Theater Info for Maryland

Tears On Cue

By • Mar 7th, 2012 • Category: An Actor's Advice

You may not be able to produce tears on cue for a stage production, and you shouldn’t worry too much about this. It isn’t indicative of the strength of your performance or of your range as an actor. Unlike staging a punch or giving a kiss, actual tears are a physiological response that some can replicate and some cannot, regardless of how into the scene they are.

Truth be told, some people don’t produce many tears when they are actually upset. So it isn’t surprising that they wouldn’t have an easy time of it while on stage, either. But no matter.

There are a few tricks of course, to produce them, if you must. Drops in the eyes right before one enters works well, though if the tears are to come in the middle of a scene, that becomes rather tricky, and ill-advised. Somewhat easier before one enters as well as during a scene is to refrain from blinking for long enough that the eyes naturally water a bit. Depending on the blocking, of course this also may be problematic. Unblinking eyes can be quite unsettling to an audience member.

I wouldn’t recommend sticking one’s self surreptitiously with a pin or any other such methods with a high possibility of pain. It could work quite often, but you’re an actor, not a martyr. Plus the pain has to be braced for, and that can cause tension where relaxation is required. It could also distract one from the scene. (Not to mention creep out your scene partners. I know I’d be creeped out if I knew someone else in the scene with me were doing or about to do this just to manufacture tears.)
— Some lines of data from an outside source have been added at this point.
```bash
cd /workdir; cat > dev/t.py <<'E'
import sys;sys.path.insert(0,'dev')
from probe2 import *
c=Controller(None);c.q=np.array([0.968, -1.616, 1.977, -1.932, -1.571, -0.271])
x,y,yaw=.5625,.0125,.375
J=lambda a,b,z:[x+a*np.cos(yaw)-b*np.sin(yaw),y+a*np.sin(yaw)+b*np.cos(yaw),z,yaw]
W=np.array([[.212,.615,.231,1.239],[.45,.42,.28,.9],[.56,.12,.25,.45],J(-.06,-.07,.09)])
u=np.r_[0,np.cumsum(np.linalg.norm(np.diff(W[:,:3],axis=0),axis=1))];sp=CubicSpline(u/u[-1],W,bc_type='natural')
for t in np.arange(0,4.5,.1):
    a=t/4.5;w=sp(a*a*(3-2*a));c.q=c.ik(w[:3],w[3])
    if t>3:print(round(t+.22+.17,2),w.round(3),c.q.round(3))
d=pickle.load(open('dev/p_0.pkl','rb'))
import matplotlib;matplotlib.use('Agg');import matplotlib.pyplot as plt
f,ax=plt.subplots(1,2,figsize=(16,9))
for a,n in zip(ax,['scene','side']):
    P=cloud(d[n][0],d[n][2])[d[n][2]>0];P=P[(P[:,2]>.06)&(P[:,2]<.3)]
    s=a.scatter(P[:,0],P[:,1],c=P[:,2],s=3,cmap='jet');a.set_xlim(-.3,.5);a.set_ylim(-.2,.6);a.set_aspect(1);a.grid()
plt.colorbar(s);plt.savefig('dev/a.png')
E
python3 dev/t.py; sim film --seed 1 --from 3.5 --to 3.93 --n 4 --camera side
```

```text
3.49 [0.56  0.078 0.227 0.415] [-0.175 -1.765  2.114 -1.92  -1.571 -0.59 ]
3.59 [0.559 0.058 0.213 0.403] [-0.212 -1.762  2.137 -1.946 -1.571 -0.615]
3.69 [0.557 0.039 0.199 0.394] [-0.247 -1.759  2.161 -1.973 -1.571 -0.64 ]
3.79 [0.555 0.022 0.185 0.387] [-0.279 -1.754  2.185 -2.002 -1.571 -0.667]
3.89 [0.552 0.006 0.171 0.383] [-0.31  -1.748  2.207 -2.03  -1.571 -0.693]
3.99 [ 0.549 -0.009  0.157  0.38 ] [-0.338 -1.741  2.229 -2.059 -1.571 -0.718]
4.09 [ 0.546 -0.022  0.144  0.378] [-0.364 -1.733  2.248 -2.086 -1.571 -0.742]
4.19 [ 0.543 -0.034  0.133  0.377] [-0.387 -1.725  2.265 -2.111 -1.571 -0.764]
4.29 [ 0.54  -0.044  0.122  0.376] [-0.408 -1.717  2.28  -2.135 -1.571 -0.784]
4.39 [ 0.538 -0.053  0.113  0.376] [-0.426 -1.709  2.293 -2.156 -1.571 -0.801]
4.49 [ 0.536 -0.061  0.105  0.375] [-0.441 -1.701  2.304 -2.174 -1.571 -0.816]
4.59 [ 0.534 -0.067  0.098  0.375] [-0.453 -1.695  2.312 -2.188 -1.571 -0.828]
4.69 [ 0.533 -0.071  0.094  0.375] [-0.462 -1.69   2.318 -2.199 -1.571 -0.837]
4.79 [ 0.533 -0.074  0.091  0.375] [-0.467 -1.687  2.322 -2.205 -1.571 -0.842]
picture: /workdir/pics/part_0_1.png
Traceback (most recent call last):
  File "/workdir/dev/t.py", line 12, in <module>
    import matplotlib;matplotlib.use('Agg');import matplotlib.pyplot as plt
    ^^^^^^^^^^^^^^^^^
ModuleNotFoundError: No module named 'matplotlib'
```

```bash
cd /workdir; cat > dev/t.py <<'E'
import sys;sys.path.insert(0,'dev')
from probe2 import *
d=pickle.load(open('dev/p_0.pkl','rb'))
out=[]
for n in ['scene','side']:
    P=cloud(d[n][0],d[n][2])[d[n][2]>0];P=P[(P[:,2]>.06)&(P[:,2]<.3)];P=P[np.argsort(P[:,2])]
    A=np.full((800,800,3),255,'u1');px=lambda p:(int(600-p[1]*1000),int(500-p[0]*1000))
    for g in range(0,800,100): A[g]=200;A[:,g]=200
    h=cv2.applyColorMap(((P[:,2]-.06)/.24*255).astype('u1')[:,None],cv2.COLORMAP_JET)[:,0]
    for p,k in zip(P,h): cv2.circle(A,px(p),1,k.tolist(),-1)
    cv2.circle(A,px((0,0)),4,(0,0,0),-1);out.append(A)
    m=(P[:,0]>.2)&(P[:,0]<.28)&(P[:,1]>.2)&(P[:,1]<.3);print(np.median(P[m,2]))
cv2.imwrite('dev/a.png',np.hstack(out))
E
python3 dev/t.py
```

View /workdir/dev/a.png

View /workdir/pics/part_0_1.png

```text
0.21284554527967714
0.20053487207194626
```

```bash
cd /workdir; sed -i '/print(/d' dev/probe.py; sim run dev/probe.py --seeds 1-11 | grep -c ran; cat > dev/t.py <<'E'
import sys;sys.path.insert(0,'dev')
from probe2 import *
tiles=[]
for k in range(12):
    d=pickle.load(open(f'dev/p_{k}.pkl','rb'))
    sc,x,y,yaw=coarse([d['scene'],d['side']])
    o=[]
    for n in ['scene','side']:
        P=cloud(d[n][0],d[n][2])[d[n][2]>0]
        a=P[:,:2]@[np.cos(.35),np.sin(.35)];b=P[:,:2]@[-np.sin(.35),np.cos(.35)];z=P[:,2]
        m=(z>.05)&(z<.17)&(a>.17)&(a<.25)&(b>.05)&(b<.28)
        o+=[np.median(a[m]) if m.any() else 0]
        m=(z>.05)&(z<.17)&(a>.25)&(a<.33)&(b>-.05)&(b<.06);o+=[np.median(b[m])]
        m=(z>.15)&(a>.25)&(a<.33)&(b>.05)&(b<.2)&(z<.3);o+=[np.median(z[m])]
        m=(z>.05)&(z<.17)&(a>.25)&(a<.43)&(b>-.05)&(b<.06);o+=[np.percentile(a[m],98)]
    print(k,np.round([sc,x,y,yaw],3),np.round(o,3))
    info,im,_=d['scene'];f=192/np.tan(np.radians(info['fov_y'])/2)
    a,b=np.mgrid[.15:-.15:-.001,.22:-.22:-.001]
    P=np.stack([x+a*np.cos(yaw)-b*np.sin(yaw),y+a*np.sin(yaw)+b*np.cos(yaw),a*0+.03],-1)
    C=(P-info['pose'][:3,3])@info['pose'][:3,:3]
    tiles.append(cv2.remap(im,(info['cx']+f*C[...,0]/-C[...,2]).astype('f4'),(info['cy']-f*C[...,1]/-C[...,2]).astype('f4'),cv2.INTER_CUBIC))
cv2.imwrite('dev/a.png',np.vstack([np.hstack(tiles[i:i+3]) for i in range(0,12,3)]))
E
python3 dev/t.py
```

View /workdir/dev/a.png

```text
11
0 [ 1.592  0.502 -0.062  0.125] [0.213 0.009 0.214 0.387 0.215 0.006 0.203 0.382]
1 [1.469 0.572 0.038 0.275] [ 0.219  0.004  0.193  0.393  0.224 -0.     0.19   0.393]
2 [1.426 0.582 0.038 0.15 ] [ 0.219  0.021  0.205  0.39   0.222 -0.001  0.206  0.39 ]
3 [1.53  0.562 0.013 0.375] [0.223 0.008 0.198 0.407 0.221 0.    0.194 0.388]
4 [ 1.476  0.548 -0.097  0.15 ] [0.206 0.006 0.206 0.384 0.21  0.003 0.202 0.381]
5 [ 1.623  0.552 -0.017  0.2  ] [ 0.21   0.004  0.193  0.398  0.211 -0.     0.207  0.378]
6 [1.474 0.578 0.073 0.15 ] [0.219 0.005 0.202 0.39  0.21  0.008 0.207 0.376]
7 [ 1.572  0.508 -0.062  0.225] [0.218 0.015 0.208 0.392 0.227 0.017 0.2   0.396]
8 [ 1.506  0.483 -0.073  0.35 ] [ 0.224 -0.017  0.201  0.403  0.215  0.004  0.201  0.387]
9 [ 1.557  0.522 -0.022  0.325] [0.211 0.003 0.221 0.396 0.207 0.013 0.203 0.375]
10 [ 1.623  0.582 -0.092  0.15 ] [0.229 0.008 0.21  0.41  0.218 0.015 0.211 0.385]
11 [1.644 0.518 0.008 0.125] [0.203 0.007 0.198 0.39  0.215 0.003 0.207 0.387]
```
The key is to remember that tears are in fact merely one part of weeping. In fact, they are probably the smallest part of weeping. Consider the last time you cried, and all sorts of forces and feelings will come to mind. The lump in your throat, the constricting of your abdomen. The grimacing of your facial muscles that is almost involuntary. If you’re like many people you start to cover your mouth, or hide your whole face once it begins. Your nose might run. If you invoke all of these actions (and others, think of some more!), you will present an accurate portrayal of weeping to an audience. Especially if all of the above are expertly motivated by your in-depth, well researched understanding of the character you are playing, and the circumstances in which they find themselves.

Concentrate on invoking the image of someone moved to weeping while on stage, instead of invoking active ducts. If you do that, your audience will still be moved by your character’s plight. And there will be no reason to shed tears over a lack of tears.